Robust volumes help realisations:  During 9mFY05, the topline has improved by a decent 17%. This growth could largely be attributed to higher volumes witnessed in the domestic markets. To put things in perspective, while diesel (constituting 40% of petro products sale) sales grew by 6.5% during 9mFY05, LPG sales continued with the double-digit growth, witnessing a jump of over 11% YoY. Further, price hikes during the 3QFY05 also helped boost topline.

Expenditure Table
(%) of sales 3QFY04 3QFY05 9mFY04 9mFY05
Consumption of raw materials 26.8% 43.1% 30.3% 36.0%
Purchase for resale 55.3% 49.8% 57.5% 55.4%
Staff cost 1.1% 0.9% 1.2% 1.1%
Other expenditure 6.6% 3.2% 4.6% 3.8%

Its ‘crude' politics:  HPCL witnessed a sharp decline of over 7% in operating margins during 3QFY05 on the back of rising raw material (read crude oil) costs and inventory losses. To put things in perspective, crude oil prices touched record high of over US$ 55 per barrel. Following the trend, product prices at the refinery gate peaked with petrol touching US$ 55 per barrel and diesel at US$ 54 per barrel. Also, product prices at the retail level were not allowed to increase in line with costs, thereby impacting margins.

Other income fails to boost bottomline:  HPCL witnessed a significant dip of nearly 70% in the bottomline during 3QFY05 despite a strong growth of nearly 79% in other income. High interest cost, which rose by 93% YoY (could be largely due to high working capital costs) also created a significant dent in the bottomline.

What to expect?
At Rs 336, the stock is trading at a price to earnings multiple of 11 times annualized 9mFY05 earnings (price to cash flow multiple of 9.1 times). The current fiscal been a turbulent one for the oil marketing companies on the back of elections, populist measures and rise in raw material prices. However, we believe that the companies are likely to witness some deregulation going forward as private participation increases. Further, HPCL is expanding refining capacity to over 16 MMT over the next couple of years, which would help the company capture refining margins on its balance sheet, while reducing external dependence.

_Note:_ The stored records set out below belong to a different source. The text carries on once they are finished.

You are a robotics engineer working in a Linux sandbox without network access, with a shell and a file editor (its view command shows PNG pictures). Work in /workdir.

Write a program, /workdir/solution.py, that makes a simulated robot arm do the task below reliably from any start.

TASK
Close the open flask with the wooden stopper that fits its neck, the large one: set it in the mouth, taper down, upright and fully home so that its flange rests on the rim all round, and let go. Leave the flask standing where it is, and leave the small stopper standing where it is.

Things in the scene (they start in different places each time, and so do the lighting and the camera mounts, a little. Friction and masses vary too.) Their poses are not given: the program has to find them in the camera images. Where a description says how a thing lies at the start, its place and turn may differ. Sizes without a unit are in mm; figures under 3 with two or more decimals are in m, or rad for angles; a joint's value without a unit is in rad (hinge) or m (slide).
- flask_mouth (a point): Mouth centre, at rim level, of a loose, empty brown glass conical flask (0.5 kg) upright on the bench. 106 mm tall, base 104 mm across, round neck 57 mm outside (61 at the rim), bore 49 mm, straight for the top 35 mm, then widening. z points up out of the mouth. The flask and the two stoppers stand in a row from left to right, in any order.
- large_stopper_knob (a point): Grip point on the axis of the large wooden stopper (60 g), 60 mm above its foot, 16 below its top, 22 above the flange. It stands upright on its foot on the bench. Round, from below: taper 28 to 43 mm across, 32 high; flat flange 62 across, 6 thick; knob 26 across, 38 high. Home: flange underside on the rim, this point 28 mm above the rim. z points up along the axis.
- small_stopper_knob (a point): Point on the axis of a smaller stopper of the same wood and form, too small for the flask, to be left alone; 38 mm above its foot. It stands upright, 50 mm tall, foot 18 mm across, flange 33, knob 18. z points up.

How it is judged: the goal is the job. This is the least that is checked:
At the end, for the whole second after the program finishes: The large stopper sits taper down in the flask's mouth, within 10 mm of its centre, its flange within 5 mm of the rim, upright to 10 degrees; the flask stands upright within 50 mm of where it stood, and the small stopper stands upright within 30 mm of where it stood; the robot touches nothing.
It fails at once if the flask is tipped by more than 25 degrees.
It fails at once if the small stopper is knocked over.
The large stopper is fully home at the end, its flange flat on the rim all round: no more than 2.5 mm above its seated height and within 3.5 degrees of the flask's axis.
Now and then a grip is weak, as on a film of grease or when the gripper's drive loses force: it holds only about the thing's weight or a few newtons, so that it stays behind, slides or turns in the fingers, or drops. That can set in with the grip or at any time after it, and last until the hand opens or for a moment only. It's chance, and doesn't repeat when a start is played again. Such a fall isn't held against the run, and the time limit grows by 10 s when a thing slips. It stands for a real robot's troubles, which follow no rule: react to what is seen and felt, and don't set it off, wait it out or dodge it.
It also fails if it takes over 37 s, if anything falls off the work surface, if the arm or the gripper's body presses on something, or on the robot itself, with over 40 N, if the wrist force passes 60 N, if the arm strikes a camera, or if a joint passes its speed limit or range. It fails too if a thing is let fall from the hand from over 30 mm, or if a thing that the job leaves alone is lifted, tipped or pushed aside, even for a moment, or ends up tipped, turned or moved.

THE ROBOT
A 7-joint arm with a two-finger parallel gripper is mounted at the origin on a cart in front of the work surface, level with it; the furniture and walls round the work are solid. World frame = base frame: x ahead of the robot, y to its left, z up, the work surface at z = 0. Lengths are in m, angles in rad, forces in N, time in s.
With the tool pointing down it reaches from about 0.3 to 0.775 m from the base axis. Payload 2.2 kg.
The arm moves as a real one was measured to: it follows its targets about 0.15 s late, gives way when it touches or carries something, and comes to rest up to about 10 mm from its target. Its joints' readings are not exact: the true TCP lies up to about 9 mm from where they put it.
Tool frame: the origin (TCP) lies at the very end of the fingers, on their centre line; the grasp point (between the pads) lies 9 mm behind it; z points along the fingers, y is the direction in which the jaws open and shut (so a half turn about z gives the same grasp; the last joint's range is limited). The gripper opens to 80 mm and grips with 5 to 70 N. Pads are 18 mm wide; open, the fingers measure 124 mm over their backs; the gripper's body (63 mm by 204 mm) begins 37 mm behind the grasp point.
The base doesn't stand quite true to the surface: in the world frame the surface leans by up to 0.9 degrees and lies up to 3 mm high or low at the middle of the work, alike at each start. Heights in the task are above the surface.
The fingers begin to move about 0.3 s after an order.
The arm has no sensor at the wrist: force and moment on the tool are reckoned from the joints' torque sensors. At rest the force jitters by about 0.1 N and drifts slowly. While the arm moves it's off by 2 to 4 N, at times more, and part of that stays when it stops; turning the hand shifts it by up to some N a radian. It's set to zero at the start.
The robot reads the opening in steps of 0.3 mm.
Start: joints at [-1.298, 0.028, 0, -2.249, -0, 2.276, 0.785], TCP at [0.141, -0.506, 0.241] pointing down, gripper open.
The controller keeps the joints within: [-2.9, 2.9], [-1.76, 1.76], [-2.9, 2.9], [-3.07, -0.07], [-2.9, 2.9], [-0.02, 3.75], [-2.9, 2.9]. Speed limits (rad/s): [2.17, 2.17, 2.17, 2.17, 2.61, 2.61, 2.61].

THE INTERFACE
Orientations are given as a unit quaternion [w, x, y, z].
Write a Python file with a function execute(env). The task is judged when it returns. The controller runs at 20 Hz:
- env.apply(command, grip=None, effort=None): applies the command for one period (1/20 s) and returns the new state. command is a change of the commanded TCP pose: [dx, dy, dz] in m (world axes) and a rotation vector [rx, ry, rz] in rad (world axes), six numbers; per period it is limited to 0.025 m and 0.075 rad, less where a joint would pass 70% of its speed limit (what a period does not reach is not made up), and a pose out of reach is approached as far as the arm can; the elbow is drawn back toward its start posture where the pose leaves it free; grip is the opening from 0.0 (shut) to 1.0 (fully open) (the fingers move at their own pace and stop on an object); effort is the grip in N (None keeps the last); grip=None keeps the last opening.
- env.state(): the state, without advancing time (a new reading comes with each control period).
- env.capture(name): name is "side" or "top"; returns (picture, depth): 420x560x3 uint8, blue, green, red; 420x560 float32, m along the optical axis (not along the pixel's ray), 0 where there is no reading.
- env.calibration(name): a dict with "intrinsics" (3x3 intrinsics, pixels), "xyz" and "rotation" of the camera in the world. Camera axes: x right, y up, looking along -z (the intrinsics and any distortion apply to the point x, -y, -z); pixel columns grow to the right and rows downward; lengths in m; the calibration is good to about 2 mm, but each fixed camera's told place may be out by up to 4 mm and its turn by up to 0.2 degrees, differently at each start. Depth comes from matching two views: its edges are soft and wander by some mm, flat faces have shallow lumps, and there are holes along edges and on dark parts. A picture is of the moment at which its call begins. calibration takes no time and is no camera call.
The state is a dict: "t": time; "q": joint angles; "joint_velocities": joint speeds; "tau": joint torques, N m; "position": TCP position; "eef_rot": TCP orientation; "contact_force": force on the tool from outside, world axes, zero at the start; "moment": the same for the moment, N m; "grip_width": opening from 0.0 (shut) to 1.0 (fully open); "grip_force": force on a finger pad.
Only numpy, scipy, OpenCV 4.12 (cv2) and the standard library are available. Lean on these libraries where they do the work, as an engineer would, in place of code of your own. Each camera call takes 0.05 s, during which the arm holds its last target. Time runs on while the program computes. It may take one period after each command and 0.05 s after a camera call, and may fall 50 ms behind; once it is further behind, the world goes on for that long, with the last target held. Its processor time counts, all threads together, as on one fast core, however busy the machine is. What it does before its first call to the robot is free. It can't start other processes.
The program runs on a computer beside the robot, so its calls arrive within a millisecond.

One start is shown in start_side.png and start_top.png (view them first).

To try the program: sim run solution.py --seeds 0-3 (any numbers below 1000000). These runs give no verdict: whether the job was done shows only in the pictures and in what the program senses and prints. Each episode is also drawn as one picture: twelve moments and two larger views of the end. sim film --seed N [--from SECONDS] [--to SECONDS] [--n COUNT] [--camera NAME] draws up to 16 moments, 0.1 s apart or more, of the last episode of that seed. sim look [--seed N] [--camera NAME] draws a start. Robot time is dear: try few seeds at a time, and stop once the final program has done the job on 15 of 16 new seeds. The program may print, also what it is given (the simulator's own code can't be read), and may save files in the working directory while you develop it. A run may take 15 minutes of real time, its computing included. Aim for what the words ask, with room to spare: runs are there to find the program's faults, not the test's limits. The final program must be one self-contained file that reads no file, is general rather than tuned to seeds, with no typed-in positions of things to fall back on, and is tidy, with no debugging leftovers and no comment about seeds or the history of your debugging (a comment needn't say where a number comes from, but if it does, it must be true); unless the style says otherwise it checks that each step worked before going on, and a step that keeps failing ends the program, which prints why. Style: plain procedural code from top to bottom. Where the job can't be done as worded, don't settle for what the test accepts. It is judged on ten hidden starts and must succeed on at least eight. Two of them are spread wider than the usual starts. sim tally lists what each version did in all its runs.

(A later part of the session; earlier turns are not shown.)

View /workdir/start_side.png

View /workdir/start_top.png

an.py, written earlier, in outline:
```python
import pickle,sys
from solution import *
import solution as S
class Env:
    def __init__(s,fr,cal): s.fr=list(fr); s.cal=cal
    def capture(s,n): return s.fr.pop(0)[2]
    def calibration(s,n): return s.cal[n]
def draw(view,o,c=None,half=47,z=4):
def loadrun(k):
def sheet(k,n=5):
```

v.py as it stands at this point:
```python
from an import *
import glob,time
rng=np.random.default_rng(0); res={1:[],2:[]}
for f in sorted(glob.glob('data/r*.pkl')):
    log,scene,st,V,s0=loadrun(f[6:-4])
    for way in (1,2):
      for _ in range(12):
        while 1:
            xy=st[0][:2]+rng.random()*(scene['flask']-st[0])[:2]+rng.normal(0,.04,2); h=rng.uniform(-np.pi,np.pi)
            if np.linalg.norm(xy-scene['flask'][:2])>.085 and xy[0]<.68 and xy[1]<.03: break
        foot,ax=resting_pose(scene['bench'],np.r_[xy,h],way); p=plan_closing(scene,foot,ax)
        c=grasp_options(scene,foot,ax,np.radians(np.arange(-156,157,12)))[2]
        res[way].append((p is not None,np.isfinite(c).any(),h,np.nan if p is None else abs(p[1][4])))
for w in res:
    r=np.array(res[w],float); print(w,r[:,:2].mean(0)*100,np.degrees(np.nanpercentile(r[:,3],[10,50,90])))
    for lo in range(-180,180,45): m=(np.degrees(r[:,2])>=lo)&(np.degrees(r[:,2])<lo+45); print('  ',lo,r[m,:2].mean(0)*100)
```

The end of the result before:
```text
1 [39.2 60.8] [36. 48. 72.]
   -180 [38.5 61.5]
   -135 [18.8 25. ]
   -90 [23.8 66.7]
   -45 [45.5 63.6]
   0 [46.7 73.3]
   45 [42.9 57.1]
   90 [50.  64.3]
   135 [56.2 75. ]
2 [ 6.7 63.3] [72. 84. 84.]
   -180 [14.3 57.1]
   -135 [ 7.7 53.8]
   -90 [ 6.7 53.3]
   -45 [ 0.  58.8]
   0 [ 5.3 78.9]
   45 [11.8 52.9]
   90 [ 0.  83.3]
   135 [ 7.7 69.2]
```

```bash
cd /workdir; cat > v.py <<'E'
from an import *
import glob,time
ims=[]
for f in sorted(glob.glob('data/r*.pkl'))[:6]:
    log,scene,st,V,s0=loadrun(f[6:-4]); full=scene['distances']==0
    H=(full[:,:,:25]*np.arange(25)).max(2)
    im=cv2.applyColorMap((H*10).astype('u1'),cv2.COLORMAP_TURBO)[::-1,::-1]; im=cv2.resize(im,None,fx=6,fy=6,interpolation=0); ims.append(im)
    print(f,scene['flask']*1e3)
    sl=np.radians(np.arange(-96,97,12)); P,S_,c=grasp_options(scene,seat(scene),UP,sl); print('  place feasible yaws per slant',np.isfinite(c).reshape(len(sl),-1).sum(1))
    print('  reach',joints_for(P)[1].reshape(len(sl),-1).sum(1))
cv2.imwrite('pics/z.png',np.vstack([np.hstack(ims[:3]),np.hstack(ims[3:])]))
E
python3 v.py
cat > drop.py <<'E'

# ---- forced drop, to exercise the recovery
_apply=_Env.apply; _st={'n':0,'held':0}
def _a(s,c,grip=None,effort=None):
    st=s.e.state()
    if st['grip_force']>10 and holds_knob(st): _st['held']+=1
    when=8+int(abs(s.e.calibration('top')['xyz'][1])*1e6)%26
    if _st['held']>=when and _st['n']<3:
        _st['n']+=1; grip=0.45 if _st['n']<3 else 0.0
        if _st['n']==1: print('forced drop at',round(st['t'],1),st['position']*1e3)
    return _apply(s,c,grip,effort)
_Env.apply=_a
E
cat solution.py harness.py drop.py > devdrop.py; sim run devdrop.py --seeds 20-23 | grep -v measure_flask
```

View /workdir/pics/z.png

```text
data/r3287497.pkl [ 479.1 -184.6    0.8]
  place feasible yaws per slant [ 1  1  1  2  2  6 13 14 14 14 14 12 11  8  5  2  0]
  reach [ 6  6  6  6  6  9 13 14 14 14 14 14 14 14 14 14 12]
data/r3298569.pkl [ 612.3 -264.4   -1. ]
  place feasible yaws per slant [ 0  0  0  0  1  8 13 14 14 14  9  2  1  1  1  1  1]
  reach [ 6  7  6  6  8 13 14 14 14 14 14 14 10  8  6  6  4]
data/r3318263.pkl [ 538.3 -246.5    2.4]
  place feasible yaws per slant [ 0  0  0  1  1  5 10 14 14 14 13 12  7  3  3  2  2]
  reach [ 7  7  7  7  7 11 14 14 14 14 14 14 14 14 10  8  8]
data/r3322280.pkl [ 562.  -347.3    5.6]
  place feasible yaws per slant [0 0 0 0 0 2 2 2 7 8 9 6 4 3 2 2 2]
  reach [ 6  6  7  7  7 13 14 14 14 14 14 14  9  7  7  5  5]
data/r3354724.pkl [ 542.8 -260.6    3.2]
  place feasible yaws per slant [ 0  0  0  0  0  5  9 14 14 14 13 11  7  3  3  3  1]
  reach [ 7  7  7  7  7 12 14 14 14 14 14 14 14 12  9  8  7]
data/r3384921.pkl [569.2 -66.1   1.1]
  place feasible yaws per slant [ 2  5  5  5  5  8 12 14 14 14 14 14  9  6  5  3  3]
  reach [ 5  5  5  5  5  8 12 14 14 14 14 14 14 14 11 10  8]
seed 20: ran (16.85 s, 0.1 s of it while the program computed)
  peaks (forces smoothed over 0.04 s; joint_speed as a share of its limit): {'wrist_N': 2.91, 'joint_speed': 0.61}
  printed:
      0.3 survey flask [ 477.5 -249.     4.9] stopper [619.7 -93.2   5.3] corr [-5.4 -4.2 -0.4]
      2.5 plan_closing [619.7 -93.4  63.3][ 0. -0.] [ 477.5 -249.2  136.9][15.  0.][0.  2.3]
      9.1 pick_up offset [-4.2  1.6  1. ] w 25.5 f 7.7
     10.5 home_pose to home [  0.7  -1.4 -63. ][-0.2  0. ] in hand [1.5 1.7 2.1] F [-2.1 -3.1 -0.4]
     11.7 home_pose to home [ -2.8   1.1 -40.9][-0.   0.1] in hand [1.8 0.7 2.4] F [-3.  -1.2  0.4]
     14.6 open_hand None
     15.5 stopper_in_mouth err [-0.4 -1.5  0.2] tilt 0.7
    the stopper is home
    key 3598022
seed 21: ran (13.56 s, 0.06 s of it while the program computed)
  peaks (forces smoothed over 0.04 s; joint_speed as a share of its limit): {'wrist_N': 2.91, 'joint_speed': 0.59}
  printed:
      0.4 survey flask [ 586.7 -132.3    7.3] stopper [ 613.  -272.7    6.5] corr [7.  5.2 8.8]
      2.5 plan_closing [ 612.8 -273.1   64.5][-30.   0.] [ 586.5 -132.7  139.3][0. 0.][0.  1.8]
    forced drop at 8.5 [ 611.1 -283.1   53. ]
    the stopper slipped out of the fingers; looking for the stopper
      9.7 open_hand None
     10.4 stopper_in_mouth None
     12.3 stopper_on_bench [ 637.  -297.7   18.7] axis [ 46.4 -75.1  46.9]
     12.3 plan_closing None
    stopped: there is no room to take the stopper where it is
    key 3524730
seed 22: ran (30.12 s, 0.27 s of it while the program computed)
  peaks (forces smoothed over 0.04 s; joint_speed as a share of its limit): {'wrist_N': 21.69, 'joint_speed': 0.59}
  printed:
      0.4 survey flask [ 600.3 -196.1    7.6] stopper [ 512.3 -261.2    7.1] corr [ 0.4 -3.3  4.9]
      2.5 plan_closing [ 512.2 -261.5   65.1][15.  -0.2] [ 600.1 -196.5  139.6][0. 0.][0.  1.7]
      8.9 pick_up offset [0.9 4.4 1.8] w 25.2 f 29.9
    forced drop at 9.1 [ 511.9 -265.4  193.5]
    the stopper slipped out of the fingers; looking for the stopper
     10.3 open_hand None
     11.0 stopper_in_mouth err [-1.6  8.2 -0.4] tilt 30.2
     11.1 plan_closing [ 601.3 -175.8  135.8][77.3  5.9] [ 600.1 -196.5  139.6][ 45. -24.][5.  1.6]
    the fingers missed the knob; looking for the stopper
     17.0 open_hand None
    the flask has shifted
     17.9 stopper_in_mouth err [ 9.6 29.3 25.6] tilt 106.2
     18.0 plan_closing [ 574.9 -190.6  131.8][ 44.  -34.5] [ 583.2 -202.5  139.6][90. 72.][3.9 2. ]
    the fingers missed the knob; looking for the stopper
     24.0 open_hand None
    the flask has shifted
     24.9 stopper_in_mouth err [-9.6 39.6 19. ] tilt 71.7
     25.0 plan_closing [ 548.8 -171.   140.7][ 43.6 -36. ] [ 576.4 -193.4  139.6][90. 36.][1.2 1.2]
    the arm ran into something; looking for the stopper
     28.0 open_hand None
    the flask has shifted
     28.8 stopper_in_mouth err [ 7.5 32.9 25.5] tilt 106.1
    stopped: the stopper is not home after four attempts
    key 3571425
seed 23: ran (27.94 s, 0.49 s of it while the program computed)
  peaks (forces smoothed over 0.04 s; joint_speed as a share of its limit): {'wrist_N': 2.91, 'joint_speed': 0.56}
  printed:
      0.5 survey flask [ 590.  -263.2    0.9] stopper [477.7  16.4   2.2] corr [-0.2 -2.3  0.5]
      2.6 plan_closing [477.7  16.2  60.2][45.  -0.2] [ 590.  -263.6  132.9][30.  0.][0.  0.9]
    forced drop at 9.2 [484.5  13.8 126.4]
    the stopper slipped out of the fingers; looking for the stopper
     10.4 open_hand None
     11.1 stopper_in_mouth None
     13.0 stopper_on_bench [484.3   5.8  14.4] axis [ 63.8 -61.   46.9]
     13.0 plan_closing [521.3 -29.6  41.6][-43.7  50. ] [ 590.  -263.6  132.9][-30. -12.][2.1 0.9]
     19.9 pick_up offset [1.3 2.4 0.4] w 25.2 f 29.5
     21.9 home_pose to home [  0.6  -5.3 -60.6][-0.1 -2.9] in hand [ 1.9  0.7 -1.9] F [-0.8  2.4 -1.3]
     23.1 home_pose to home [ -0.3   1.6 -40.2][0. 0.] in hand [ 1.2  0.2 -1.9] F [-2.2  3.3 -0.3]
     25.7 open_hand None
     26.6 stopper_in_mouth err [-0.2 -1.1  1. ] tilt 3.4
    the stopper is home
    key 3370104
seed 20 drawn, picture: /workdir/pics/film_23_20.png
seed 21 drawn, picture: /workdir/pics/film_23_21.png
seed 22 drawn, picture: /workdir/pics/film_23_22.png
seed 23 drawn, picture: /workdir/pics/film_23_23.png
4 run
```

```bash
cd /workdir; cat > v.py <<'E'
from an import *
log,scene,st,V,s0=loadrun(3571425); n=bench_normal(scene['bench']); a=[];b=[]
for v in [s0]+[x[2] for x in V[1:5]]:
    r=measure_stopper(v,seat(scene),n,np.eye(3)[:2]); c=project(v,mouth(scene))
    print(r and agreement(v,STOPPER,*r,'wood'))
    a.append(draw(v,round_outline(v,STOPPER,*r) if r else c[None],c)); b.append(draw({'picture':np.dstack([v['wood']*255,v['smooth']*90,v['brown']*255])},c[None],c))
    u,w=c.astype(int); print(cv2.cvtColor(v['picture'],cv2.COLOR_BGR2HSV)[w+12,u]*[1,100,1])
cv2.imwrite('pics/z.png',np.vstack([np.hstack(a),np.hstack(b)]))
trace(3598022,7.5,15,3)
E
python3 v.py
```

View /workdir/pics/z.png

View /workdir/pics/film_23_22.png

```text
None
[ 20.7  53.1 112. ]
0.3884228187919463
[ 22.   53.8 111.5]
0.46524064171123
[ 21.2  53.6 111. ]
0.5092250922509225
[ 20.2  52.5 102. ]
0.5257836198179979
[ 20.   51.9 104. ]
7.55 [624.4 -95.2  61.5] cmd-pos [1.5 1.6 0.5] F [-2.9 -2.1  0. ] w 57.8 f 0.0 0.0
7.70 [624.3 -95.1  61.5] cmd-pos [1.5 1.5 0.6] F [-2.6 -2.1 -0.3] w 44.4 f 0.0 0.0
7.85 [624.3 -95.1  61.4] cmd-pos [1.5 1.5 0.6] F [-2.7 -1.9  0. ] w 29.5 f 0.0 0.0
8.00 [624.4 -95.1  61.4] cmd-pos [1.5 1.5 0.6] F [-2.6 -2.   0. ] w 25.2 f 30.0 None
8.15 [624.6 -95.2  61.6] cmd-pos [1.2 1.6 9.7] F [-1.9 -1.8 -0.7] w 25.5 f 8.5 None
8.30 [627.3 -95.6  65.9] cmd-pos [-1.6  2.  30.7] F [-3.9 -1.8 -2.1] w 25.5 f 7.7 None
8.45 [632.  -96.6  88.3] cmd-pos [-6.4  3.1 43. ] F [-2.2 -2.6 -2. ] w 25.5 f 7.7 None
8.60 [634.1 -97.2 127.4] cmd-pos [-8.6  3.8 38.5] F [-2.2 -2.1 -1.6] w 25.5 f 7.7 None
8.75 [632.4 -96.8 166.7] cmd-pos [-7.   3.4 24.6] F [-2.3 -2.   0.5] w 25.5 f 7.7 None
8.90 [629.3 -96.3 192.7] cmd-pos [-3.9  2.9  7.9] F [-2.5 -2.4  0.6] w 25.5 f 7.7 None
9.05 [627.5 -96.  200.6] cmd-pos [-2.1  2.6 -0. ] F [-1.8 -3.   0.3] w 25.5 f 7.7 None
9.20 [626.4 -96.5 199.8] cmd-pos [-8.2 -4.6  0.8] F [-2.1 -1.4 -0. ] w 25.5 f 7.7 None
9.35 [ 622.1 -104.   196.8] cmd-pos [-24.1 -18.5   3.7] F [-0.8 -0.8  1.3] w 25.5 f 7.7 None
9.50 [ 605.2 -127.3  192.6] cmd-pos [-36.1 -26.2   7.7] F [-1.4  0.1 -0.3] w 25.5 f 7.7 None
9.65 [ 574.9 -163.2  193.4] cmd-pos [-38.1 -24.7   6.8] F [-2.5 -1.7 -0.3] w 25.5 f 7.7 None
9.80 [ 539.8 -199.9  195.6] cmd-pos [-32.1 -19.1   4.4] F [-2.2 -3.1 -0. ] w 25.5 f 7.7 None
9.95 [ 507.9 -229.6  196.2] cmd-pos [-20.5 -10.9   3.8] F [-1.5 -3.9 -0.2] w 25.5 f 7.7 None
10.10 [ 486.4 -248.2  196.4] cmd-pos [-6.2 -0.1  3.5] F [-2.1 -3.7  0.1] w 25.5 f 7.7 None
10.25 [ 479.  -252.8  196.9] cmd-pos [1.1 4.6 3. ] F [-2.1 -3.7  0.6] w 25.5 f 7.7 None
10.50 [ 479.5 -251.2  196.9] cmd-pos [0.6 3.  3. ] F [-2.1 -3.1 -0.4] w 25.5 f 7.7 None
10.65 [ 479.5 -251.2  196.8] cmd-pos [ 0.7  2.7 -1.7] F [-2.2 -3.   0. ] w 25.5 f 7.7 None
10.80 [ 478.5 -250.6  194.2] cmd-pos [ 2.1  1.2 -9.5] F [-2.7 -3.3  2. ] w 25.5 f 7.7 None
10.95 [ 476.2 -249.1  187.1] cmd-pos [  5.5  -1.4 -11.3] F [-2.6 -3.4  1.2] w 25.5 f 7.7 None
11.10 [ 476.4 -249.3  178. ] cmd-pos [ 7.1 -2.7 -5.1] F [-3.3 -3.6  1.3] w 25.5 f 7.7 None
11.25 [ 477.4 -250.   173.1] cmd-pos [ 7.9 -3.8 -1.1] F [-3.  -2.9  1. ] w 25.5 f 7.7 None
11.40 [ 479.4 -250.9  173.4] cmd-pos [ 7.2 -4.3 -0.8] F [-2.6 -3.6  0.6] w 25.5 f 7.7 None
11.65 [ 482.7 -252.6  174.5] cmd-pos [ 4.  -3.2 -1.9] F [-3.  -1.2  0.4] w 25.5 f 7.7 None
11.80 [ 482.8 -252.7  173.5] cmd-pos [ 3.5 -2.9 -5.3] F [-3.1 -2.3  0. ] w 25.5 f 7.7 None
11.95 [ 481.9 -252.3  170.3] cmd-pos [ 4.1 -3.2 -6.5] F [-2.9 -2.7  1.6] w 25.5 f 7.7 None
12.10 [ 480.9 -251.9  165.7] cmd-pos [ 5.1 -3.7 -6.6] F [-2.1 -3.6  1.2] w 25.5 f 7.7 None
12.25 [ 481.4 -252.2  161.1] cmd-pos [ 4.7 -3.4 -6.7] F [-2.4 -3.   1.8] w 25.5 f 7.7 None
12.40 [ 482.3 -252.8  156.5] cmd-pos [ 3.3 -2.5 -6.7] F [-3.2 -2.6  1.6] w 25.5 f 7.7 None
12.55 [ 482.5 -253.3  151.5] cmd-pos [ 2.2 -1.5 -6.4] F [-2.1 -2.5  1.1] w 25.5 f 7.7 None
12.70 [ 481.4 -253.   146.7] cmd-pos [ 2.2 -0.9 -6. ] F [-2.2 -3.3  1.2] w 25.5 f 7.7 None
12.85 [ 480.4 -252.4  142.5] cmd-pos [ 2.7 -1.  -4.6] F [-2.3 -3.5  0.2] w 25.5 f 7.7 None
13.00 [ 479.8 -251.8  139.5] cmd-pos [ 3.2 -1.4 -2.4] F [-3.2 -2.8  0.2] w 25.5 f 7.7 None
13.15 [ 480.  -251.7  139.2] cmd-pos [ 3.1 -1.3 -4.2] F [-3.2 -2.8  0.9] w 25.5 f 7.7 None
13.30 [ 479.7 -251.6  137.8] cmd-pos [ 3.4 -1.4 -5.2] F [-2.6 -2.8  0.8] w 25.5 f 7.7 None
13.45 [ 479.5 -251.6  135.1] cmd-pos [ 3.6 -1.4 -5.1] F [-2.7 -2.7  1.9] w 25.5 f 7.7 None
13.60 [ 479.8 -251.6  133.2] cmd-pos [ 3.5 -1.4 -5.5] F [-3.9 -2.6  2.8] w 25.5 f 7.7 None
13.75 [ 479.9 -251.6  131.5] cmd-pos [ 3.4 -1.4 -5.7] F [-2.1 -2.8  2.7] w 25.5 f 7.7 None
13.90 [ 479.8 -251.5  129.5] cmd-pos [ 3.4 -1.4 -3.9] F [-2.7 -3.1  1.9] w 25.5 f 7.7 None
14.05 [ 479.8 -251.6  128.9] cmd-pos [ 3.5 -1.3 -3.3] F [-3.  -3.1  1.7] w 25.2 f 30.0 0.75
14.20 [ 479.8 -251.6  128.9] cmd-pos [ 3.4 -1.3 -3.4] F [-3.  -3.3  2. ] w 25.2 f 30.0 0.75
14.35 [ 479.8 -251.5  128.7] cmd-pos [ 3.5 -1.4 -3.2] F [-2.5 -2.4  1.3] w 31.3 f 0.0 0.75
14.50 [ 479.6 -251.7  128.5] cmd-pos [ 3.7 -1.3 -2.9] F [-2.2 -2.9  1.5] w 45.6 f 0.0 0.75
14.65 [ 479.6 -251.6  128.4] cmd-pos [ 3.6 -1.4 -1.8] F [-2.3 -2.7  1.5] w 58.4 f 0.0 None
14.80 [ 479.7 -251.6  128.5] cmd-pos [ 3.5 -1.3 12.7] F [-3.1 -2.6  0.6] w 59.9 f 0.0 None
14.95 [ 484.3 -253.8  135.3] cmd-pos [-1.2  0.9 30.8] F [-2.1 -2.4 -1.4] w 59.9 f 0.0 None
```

As per our estimates, at Rs 336, the company trades at a price to cash flow multiple of 3.9 times our FY07E earnings. We believe that the company's focus towards production of higher yield products and the growing retail demand are likely to help margins improve going forward. As a result, we reiterate our view and maintain our ‘BUY' recommendation on the stock.